Ein Winkelschleifer ohne Anlaufschutz, d.h. ein ungewolltes Anlaufen bei Netzwiederkehr ist möglich. Dürfen diese elektrischen Geräte eigentlich verwendet werden, bzw. besteht für Altgeräte eine Nachrüstpflicht? Um diese Frage eines Lesers bantworten zu können, werfen wir einen Blick auf die Maschinenrichtlinie.

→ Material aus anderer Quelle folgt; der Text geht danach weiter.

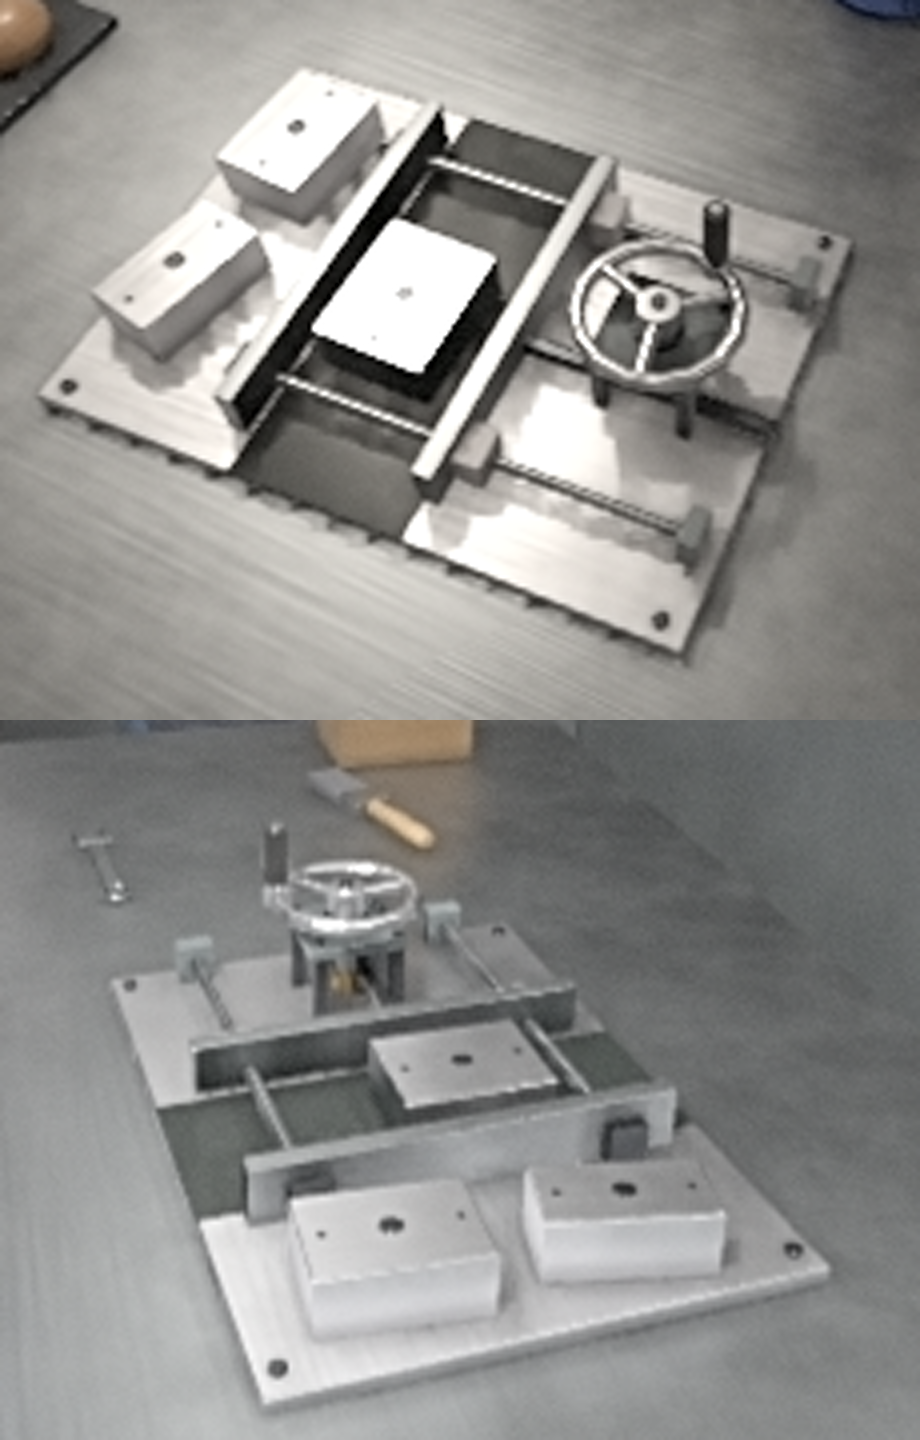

Ein Leser schrieb an die Redaktion von elektrofachkraft.de: "Wir haben in unserem Betrieb Winkelschleifer, bei denen es möglich ist, den Schalter mechanisch zu verrasten, sodass ein ungewolltes Anlaufen bei Netzwiederkehr möglich ist. Betroffen sind meist ältere Geräte. Aber auch neue Winkelschleifer von namhaften Herstellern sind oftmals nicht gegen unbeabsichtigtes Anlaufen geschützt. Besteht für „Altgeräte“ eine Nachrüstpflicht? Darf ein Hersteller die Geräte überhaupt so verkaufen?“ Wir haben die Frage an unseren Experten Stefan Euler weitergegeben. Lesen Sie hier seinen Beitrag.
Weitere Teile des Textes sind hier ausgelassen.